Hurnanen v. Nicksa

Decision Date23 October 1917
Citation228 Mass. 346,117 N.E. 325
PartiesHURNANEN v. NICKSA. SAME v. GARDNER AUTO CO.
CourtUnited States State Supreme Judicial Court of Massachusetts Supreme Court

OPINION TEXT STARTS HERE

Exceptions from Superior Court, Worcester County; George A. Sanderson, Judge.

Two actions by Frank Hurnanon, administrator, against Bronislaw Nicksa and against the Gardner Automobile Company. Verdicts for defendants, and plaintiff brings exceptions. Exceptions overruled.

See, also, 225 Mass. 189, 114 N. E. 198.

John G. Annala and Alvah M. Levy, both of Fitchburg, for plaintiff.

Jos. P. Carney and Herbert W. Blake, both of Gardner, for defendants.

PIERCE, J.

These are actions of tort which were tried together.

The declaration in the first case contains two counts; the first count alleging the plaintiff's interstate's due care and the negligence of the defendant in operating an automobile in Gardner on September 11, 1915, and while so negligently operating, the automobile collided with the plaintiff's intestate, who was thereby killed. The second count is for conscious suffering, alleging the plaintiff's intestate's due care and the defendant's negligence in the operation of his automobile. The answer is a general denial, with an allegation of the plaintiff's intestate's contributory negligence. These issues were tried to a jury, which found for the defendant.

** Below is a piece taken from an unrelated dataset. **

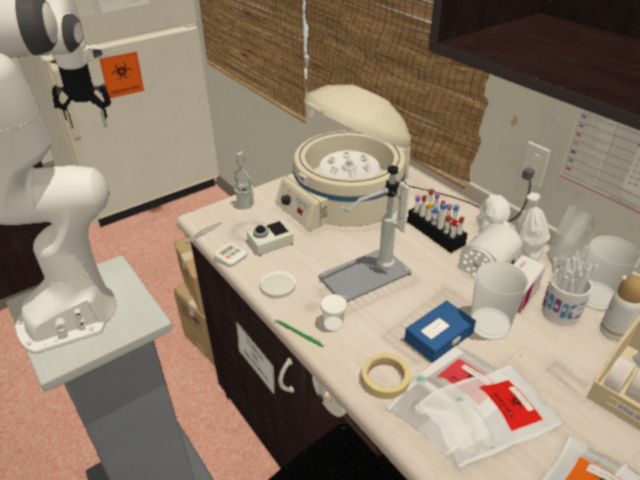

The declaration in the second case contains two counts; the first one being for the death of the plaintiff's intestate, caused by a collision with the defendant's automobile, alleging the plaintiff's intestate's due care and the defendant's negligence in operating and negligently suffering it to be operated without having the automobile properly registered. The second count alleges a collision with the defendant's automobile, the plaintiff's intestate's due care, the defendant's negligence in operating an automobile, that the automobile had not been properly registered, and the conscious suffering of the intestate. The answer is a general denial, with an allegation of the plaintiff's contributory negligence.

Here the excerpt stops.